Cognition Dissemination: Video Games Live for Your Service

There have been several criticisms about the direction of the video gaming industry as of late, especially regarding where AAA games are going.

One is about the increasing prevalence of microtransactions and DLC, an ongoing trend throughout this generation. Despite several complaints and editorials from the press and other blogs (like this one!) about how bad a deal they can be, developers haven’t stopped including them. They’ve made it clear that video games no longer really cost $60, and publishers chose this method to help them recoup ever-increasing budgets.

The second big issue ties into the first, as microtransactions and DLC have been a significant part of games as a service, titles perpetually updated with more content over a long time. While there’s no problem with them ostensibly, there’s fear they could eventually overtake single-player experiences, and that anyone who likes single-player titles with no strings attached could soon have less options. The trend became noticeable when EA cancelled the single-player Ragtag Star Wars game last year, and closed the developer working on it. There’s a good chance the new Star Wars project being developed with its assets will be a live service game, since EA wants it to be a title players return to over a good amount of time.

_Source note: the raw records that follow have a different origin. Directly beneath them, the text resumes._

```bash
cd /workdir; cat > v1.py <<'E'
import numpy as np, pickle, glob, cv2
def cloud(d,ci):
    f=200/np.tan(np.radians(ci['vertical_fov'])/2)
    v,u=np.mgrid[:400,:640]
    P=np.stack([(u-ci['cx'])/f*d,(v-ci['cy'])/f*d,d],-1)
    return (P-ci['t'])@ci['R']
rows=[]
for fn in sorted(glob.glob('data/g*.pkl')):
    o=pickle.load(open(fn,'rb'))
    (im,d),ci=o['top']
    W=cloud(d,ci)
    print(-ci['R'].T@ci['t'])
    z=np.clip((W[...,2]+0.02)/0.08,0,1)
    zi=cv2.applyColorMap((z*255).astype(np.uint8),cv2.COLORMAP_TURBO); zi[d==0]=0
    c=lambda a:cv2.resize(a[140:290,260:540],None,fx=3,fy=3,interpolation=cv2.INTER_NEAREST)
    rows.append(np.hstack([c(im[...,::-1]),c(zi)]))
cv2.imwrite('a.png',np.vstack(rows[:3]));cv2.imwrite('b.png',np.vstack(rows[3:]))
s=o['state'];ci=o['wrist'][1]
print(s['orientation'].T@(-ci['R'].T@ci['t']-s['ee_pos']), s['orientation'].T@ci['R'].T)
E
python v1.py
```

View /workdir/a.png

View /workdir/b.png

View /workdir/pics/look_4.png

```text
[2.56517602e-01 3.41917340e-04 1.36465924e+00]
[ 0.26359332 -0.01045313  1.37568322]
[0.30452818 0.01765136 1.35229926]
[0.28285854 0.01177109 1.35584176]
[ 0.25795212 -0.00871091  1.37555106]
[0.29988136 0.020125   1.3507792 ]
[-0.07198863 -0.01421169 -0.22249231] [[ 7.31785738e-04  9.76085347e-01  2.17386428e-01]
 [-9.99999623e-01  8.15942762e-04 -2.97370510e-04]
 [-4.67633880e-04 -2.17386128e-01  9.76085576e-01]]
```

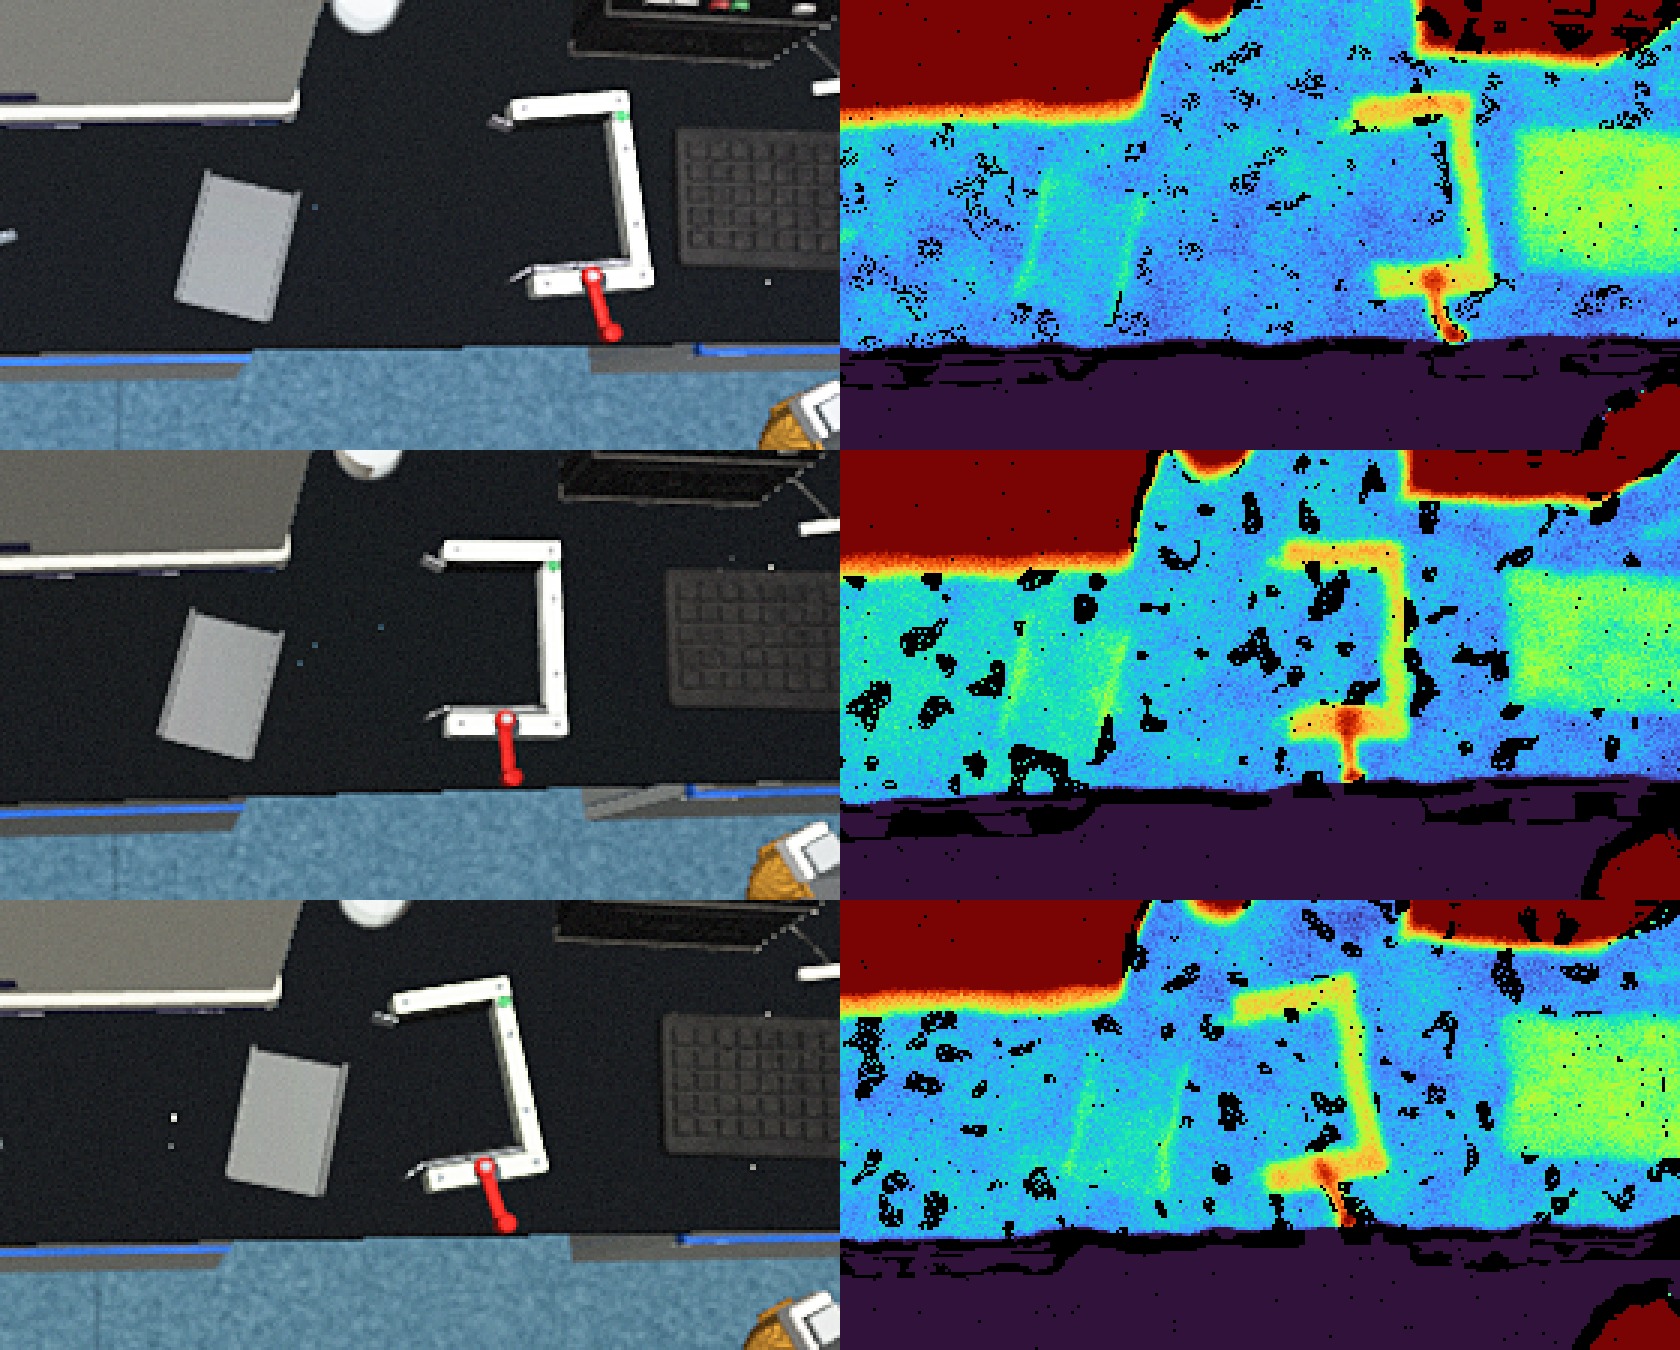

If you’re in the audience that isn’t a fan of the above two features, you won’t like the plans publishers have for the future.

A lot of people purchased loot boxes in Call of Duty: WWII, apparently.

Companies are currently providing financial results that detail how well (or not well) the last year was for them, including insight on how online-centric money-making features have worked out for them. As you might have guessed, they’re doing incredibly well. Activision, for instance, confirmed they made $7.16 billion throughout the fiscal year. Of that amount, $4 billion was made from microtransactions, over half their revenue. As the VG247 article mentioned: Though it was initially suspected that the better chunk of that came from Candy Crush Saga and other titles from developer King, since Activision owns them now, King as a whole accounts for only $2 billion in revenue. This means most of it came from in-game purchases from their console and PC games.

This isn’t the first time we’ve heard a company gush about how good microtransaction sales are, as similar reports have been provided in previous years. But there were far more written editorials and YouTube videos in the last year that warned players against spending too much money on them. It’s unfortunately apparent that they didn’t have much of an effect. There’s also realistic fear that they’ve been normalized, after several celebrated how Rare’s Sea of Thieves will only have microtransactions instead of loot boxes. We shouldn’t give up the fight, but it’s tough to maintain it with odds like this.

Live service games are also doing well, as shown in excruciating detail through a series of PowerPoint slides in Ubisoft’s financial report. For example, one slide claims that money made on the average type of game they previously released only made 13 percent of first year’s amount in the second year on the market. A live service game, however, makes 52 percent of the amount it made from the first year in its second year, thanks to players spending money on DLC expansions and microtransactions to play the games longer.

They provided another slide further detailing how the company has changed their approach to game development, all with marketing lingo. It includes how they’ve gone from a “Hit-Driven and Cyclical Business” to a “Recurring Revenue Business,” a little odd given how this live service game trend, too, could be cyclical. It also claims their games have gone from “Developer-Centric” to “Player-Centric,” which presumably hammers home their narrative of giving the player plenty of content in individual games over time instead of constantly making sequels.

This Assassin’s Creed Origins shot shows what companies want to do to consumers.

Live service games have slowly-but-surely taken over Ubisoft’s entire lineup, and they hardly make anything else. The company is currently supporting Rainbow Six Siege (released in December 2015), Tom Clancy’s The Division (released in March 2016), For Honor (released in February 2017), Ghost Recon Wildlands (released in March 2017), and Assassin’s Creed Origins (released in October 2017). While four of those are multiplayer games, note that Origins has a single-player focus, meaning games like it and the upcoming Far Cry 5 will have live service elements despite otherwise being solo experiences. Ubisoft said all their upcoming big-budget games will have these elements, something many only imagined would happen if Vivendi took them over. Ironically, they didn’t need their help.

They’re not making smaller experiences like Child of Light or the Rayman platformers anywhere near the rate they used to, though more collaborations like Mario + Rabbids: Kingdom Battle could come. Given the plans Ubisoft has laid out, this trend won’t be stopping anytime soon.

In fact, look forward to other large publishers like Activision and EA continuing this trend, too. This isn’t surprising in Activision’s case, since they’ve been nearly multiplayer-exclusive for years, though they still plan to release yearly Call of Duty installments. But it’s still a little jarring to see with EA, given how they used to make a healthy amount of single-player focused titles along with their multiplayer offerings. Whether titles like the next Dragon Age game will have a single-player focus like Assassin’s Creed Origins above remains to be seen.

If you’re a fan of single-player games with no strings attached, hopefully you enjoy low-to-mid budget games. Otherwise, the future will not be rosy.